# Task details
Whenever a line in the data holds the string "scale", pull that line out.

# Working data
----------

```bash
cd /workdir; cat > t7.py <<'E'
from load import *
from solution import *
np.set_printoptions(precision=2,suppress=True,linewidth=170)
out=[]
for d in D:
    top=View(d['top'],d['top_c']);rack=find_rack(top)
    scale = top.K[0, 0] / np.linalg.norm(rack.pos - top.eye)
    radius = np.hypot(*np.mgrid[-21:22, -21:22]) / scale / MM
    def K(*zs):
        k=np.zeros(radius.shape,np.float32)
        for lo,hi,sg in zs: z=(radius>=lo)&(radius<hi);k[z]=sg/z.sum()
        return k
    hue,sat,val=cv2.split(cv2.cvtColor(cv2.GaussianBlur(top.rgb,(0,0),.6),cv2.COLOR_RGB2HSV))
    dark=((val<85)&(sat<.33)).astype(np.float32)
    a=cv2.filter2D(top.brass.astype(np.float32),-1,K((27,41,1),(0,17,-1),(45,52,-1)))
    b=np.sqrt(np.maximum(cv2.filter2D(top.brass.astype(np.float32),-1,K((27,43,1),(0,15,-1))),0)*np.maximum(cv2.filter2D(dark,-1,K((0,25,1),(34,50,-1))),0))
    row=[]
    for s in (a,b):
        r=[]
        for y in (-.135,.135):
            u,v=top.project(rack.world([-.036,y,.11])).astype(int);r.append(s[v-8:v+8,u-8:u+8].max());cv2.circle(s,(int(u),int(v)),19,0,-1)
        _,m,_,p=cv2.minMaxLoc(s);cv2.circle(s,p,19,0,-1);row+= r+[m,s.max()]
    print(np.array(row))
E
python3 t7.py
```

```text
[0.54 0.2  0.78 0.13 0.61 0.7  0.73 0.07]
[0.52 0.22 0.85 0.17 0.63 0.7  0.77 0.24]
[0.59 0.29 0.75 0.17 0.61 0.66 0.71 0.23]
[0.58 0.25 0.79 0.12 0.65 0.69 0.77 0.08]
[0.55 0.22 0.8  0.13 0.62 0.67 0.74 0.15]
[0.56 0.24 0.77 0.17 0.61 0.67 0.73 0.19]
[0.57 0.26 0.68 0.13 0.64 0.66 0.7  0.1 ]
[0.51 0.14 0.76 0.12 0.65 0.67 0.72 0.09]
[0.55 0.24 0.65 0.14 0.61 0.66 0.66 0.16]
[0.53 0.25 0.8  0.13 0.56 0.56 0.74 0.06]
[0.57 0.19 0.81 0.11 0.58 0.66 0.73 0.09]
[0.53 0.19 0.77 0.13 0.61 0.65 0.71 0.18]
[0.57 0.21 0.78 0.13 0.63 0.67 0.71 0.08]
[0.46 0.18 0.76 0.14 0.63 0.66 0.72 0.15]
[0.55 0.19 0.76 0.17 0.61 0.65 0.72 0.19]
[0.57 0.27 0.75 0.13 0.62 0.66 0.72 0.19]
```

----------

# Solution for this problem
    scale = top.K[0, 0] / np.linalg.norm(rack.pos - top.eye)
    radius = np.hypot(*np.mgrid[-21:22, -21:22]) / scale / MM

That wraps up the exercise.